Crypto Ipo Window Sensitivity To Macro/Geopolitics And Issuance Calendar

  • A CoinDesk article reported that Kraken is delaying IPO plans, though the speaker is uncertain whether the report is true.
  • Crypto IPO timing is described as contingent on risk market stabilization, with the IPO market described as shut down again amid the Iran war and with a need to avoid overlapping megadeals like OpenAI and SpaceX.
  • Kraken’s IPO is framed as likely within the next few years, with one view that it could happen next year and another that it could still happen this year absent a major market shock.
  • Many companies are described as wanting to complete IPOs before the next election.

Valuation And Market-Structure Disputes (L1 Value Capture; Interoperability Vs Concentration)

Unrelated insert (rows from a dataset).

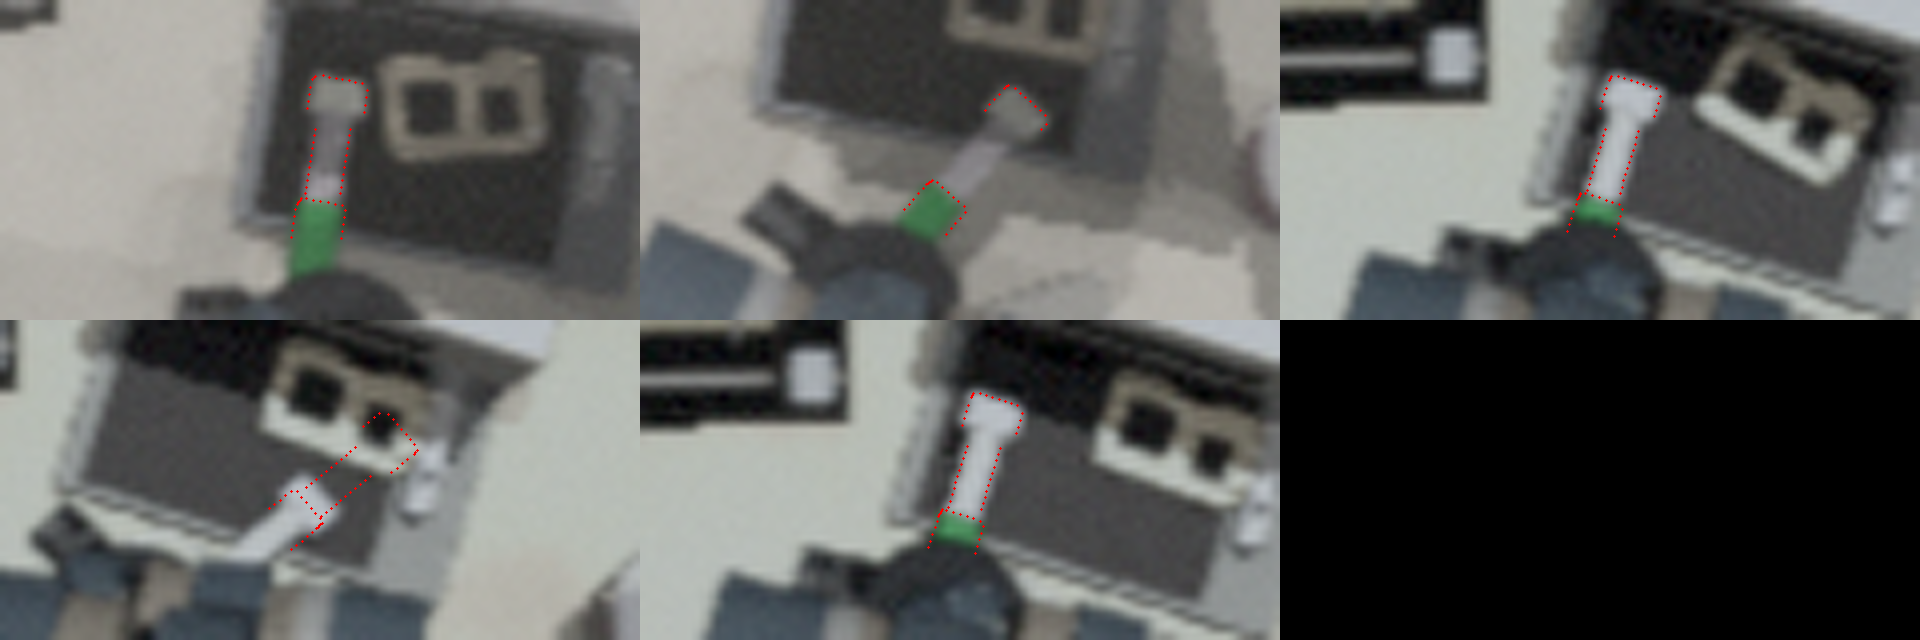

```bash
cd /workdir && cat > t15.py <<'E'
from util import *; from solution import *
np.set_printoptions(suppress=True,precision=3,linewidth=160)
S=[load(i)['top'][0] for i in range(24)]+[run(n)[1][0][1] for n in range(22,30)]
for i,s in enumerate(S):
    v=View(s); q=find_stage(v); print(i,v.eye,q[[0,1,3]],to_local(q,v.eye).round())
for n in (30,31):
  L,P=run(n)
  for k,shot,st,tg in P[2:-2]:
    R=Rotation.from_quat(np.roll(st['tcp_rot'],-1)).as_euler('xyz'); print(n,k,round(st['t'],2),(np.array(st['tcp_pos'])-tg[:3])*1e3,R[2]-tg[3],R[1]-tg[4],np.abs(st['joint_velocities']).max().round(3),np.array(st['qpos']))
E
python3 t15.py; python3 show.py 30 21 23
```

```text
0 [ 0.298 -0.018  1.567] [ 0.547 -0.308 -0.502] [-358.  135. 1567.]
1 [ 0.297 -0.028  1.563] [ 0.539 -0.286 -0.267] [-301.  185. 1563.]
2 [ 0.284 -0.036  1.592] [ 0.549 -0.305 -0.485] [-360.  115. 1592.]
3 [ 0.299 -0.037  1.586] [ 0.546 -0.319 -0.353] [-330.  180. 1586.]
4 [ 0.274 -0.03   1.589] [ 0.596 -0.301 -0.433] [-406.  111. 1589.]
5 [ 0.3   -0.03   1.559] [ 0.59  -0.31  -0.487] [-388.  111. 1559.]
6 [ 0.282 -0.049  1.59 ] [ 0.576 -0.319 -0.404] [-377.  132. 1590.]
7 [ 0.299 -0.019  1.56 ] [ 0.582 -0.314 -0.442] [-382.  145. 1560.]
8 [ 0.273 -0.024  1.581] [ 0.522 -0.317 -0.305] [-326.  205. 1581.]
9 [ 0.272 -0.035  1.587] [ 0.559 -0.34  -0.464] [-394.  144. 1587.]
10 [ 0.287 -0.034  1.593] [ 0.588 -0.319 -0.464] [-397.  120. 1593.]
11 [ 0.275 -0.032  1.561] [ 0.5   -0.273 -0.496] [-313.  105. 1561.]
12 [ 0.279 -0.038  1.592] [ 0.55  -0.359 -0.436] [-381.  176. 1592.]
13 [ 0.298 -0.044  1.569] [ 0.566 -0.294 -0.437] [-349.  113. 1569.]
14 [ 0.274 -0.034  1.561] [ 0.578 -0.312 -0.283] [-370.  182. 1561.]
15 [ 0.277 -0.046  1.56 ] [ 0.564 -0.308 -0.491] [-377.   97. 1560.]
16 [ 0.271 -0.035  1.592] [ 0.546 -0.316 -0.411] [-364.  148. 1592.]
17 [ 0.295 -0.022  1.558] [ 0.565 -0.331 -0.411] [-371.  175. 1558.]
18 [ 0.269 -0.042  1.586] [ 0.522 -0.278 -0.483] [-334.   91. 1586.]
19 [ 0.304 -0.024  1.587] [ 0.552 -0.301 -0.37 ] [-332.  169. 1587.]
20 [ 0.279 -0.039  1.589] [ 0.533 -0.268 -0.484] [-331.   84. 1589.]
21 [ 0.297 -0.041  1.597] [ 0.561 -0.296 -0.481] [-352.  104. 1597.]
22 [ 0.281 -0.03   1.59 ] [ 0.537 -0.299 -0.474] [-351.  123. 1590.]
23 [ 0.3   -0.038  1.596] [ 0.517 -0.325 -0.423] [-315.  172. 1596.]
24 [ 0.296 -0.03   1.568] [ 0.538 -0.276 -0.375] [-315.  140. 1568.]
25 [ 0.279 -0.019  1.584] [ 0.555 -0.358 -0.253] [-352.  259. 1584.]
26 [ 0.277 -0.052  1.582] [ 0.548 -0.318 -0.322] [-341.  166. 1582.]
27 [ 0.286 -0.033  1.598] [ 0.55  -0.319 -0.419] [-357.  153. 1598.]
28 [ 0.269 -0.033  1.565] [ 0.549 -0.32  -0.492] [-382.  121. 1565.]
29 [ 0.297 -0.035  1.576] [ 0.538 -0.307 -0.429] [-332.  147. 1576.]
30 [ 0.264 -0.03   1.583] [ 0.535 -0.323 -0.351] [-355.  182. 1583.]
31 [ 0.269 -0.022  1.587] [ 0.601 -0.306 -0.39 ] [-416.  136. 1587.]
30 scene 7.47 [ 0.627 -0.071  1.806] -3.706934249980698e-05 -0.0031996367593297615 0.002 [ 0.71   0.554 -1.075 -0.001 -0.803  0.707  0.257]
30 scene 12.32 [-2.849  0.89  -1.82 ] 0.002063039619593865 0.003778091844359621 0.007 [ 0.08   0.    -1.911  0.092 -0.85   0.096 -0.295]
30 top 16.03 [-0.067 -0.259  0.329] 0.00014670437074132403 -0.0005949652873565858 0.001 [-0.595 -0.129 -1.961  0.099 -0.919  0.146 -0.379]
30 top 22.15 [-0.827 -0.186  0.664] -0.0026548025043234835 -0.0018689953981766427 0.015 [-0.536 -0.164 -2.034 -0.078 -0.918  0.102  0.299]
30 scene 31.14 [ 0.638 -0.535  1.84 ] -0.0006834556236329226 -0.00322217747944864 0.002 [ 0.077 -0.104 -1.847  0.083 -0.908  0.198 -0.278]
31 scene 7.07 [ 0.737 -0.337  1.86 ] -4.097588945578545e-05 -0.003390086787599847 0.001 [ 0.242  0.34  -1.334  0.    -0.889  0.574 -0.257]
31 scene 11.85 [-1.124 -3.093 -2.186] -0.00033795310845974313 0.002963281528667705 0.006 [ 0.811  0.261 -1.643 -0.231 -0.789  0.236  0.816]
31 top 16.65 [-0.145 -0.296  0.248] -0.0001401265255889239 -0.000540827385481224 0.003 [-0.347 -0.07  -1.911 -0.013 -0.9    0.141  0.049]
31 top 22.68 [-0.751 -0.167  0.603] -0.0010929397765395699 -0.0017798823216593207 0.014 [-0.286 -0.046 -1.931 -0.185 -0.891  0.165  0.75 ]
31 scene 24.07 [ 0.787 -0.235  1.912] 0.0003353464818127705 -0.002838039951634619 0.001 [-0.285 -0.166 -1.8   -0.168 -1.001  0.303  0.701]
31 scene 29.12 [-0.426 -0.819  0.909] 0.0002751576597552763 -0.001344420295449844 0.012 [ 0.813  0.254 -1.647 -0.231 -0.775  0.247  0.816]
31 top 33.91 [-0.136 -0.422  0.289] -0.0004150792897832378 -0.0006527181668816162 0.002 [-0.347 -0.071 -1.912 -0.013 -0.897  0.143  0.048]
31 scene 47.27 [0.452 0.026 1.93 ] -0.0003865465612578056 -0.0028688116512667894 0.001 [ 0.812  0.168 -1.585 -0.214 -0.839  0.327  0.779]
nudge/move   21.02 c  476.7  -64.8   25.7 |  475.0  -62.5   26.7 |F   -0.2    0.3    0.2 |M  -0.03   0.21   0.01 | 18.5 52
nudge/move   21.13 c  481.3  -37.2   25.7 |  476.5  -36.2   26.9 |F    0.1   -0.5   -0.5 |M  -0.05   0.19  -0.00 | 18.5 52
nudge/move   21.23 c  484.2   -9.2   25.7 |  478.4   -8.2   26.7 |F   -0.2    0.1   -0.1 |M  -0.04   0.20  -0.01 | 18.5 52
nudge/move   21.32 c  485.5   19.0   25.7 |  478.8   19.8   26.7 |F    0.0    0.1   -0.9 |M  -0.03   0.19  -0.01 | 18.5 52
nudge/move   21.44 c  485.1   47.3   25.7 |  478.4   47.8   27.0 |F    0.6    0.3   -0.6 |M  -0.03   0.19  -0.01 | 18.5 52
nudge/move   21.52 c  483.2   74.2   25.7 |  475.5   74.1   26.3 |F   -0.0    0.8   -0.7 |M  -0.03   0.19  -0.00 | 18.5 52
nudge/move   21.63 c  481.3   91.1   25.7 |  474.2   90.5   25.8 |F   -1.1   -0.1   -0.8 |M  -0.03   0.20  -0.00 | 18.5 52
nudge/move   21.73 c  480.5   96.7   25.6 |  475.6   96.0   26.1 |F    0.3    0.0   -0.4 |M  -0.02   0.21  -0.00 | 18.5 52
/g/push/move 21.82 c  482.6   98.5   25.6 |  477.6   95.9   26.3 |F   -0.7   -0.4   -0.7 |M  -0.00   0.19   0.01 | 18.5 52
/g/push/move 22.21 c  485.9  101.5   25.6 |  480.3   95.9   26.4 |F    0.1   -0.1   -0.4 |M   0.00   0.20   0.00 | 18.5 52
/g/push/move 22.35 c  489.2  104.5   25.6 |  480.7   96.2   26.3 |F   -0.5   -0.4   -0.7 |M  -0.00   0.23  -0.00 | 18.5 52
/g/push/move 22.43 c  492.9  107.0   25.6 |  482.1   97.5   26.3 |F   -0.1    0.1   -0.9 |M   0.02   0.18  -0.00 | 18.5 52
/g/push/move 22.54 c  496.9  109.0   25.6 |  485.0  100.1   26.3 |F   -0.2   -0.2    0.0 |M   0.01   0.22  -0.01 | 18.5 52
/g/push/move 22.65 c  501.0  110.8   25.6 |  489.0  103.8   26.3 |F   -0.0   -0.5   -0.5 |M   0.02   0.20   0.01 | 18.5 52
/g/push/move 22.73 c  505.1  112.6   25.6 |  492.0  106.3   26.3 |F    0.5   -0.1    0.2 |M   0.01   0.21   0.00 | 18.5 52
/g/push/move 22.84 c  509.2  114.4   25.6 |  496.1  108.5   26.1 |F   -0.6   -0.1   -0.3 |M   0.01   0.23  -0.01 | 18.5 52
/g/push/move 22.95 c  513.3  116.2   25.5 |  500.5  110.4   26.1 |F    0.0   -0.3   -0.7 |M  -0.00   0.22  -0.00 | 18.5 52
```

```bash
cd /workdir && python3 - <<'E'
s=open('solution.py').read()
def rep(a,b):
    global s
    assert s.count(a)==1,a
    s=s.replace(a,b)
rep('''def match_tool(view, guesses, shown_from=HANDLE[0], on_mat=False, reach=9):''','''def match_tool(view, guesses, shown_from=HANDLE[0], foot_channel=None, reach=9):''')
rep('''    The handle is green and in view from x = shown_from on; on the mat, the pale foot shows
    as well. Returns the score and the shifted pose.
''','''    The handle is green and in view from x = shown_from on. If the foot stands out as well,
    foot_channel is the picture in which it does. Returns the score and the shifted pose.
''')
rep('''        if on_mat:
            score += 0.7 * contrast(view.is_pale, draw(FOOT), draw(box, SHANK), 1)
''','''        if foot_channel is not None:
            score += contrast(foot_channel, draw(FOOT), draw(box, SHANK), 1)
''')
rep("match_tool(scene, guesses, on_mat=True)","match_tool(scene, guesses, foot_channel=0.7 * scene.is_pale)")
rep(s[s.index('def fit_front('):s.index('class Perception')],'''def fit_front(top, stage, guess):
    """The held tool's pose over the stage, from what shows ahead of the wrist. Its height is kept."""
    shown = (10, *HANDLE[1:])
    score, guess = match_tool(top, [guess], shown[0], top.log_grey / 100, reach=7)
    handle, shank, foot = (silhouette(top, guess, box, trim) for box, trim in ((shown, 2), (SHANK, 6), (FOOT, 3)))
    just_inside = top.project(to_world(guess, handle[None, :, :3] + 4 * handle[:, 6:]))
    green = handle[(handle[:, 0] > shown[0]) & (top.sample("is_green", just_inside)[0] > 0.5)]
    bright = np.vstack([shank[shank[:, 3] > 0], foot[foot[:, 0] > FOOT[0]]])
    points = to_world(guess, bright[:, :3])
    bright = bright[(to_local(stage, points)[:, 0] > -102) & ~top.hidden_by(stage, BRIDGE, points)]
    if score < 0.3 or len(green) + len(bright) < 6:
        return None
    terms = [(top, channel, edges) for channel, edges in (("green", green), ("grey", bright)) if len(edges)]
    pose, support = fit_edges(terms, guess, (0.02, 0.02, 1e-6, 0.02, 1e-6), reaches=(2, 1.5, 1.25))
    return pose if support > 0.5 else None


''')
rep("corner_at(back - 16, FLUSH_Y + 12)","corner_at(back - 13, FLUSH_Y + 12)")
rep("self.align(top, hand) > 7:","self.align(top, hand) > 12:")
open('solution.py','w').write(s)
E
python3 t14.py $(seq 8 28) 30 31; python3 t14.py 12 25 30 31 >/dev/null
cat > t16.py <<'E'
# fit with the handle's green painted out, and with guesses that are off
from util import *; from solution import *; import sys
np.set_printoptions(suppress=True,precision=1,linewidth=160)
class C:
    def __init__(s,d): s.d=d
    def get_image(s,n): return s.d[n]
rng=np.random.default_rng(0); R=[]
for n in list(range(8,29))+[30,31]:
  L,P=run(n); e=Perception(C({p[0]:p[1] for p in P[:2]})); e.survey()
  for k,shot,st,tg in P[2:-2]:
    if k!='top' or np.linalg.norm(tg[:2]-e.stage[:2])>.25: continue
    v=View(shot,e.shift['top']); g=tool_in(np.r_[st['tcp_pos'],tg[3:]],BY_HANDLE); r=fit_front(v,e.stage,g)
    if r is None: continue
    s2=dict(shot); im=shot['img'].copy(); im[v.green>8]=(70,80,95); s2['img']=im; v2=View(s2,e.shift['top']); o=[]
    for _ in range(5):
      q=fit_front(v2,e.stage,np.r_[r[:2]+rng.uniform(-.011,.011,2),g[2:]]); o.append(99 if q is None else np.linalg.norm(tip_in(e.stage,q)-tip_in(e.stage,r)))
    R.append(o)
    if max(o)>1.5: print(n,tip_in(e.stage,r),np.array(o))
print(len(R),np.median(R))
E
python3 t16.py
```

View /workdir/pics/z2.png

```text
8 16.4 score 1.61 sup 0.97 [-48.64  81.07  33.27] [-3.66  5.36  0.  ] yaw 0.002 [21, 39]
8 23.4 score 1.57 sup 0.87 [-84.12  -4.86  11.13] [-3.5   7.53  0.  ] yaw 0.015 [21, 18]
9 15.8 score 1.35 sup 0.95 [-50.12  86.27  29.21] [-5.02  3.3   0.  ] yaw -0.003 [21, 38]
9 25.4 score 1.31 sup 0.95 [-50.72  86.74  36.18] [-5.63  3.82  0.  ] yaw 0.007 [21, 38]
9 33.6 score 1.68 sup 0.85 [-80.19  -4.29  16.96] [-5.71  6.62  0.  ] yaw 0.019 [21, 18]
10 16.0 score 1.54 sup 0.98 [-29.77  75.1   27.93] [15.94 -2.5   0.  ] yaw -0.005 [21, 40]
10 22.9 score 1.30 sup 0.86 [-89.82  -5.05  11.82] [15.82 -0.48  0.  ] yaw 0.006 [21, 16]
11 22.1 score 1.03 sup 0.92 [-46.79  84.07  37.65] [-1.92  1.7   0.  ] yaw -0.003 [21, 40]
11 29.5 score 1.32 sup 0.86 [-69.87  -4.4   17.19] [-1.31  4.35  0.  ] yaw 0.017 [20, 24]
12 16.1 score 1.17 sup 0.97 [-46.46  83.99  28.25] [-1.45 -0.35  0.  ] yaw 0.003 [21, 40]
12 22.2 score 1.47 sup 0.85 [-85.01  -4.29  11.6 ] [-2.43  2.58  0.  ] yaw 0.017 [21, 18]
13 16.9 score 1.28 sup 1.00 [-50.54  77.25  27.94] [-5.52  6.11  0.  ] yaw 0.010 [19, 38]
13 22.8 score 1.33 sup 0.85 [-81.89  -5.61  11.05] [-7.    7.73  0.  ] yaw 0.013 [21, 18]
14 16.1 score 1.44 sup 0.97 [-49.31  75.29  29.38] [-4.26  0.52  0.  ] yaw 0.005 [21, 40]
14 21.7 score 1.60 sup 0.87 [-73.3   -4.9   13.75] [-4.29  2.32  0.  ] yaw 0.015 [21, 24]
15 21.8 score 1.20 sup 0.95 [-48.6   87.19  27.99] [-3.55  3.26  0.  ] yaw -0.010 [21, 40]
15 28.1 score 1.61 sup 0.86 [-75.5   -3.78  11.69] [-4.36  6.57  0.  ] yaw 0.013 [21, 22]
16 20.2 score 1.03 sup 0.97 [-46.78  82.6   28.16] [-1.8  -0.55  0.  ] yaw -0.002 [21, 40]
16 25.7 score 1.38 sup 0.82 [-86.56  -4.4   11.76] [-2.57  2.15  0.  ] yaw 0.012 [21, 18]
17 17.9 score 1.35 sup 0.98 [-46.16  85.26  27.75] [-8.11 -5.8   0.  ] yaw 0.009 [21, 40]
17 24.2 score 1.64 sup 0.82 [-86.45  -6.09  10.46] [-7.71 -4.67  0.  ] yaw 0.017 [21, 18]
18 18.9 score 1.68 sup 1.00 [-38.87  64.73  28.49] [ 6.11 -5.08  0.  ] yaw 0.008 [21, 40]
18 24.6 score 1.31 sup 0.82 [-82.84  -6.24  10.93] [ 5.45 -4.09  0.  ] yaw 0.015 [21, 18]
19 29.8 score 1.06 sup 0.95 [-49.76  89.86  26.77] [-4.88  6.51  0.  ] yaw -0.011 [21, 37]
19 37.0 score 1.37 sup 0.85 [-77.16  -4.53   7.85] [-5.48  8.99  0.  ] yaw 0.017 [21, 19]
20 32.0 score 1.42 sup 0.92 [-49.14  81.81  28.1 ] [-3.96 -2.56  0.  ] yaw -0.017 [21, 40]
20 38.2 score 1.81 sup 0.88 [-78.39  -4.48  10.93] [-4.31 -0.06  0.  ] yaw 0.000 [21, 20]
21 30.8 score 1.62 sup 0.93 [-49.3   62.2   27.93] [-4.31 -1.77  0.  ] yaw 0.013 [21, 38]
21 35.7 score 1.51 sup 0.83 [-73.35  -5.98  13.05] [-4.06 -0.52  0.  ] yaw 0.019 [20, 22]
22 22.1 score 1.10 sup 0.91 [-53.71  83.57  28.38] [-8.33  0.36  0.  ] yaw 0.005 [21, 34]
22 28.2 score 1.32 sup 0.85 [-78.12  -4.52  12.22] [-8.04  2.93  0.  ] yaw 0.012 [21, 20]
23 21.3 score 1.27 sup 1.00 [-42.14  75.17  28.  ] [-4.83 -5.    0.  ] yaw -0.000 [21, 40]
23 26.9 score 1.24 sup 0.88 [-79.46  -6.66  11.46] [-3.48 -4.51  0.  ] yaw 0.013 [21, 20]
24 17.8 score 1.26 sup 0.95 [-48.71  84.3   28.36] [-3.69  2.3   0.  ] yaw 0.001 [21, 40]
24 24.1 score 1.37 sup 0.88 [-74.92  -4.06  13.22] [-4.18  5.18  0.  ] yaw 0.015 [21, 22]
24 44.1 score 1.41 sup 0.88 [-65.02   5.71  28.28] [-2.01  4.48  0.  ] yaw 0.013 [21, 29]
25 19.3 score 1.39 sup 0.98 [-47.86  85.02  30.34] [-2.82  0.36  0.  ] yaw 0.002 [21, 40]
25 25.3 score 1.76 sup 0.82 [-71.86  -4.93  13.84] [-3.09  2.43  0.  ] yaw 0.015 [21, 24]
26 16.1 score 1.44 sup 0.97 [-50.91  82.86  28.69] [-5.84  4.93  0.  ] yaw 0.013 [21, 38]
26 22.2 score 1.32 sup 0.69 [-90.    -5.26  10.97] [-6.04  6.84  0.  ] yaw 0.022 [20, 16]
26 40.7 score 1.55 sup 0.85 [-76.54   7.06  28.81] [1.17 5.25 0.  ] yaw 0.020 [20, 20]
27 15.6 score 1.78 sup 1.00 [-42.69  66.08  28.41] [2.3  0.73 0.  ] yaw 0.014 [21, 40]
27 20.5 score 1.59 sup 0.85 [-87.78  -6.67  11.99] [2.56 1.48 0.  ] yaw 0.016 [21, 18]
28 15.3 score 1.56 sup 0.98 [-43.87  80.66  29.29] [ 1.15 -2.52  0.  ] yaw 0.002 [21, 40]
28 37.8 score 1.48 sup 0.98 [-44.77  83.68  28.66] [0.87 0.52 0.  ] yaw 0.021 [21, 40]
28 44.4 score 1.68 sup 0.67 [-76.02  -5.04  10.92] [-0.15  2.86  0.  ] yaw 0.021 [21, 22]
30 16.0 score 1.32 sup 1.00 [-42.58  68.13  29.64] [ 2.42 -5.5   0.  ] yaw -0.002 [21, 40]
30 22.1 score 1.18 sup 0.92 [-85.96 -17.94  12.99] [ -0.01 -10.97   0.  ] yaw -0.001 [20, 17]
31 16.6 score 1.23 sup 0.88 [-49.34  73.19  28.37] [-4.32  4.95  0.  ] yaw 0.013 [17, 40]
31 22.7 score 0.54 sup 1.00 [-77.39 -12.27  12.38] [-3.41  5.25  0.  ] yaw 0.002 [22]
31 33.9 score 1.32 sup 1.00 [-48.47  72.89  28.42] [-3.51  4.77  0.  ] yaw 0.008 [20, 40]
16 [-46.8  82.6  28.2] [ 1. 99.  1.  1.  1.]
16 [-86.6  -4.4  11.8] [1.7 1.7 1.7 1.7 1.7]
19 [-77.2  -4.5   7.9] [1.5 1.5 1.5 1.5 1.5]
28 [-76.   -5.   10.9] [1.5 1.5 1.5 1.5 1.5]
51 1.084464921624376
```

  • Within the discussion, one view argues that revenue multiples are the wrong framework for valuing L1s, while another view argues revenue plus MEV (REV) is a useful forcing function for underwriting value capture.
  • One view argues interoperability will not prevent volume concentration because infrastructure providers try to own and retain users rather than share them across chains.
  • Another view argues no single chain will win all activity because an abstracted routing layer may route users to best execution across chains.

Watchlist

  • WTI futures backwardation is a key indicator for whether the market expects the oil supply shock to resolve quickly or persist.

Unknowns

  • Was the Strait of Hormuz actually closed, and if so for what duration and with what level of shipping disruption?
  • What is the verified operational impact (if any) of the alleged strike near South Pars on LNG exports and regional power markets?
  • What exact market instrument and timestamp support the claim that markets were pricing only one Fed cut this year, and how did that evolve post-episode?
  • What is the specific S&P tokenized index fund referenced, and can its AUM (~$500–$600M) be verified from primary reporting?
  • How are Hyperliquid’s REV numbers computed, and what is the net value capture after incentives, rebates, and any token emissions?

Investor overlay

Read-throughs

  • Payments-first chain design suggests potential stablecoin transfer share capture if distribution via payments partners drives real volume, with other activity priced out through dynamic fees.
  • High reported on-chain perps REV could imply a meaningful value-capture center for certain venues, with valuation debates hinging on how net revenue after incentives is defined and sustained.
  • Energy shock narrative implies macro risk sensitivity for crypto issuance and risk assets, with oil curve backwardation as a proxy for shock duration and rate-cut repricing.

What would confirm

  • Verified stablecoin transfer volumes and active payer and merchant metrics on the payments-first chain, alongside evidence that blockspace prioritization improves cost or reliability for transfers.
  • Standardized, independently verifiable REV or net revenue reconciliation for Hyperliquid after incentives, rebates, and emissions, plus evidence of sustained share versus competing perps launches.
  • Persistent WTI backwardation consistent with an ongoing supply shock, paired with observable shifts in market-implied rate cuts and coincident tightening in crypto IPO window conditions.

What would kill

  • Lack of organic activity for the payments-first chain beyond partner-distributed flows, or failure of economic incentives and dynamic fees to sustain stablecoin prioritization without congestion issues.
  • REV figures that materially overstate net value capture once incentives and emissions are accounted for, or rapid share loss to competing on-chain perps products.
  • If chokepoint closure and infrastructure strike claims prove untrue or operationally immaterial and WTI curve normalizes quickly, weakening the macro shock transmission thesis.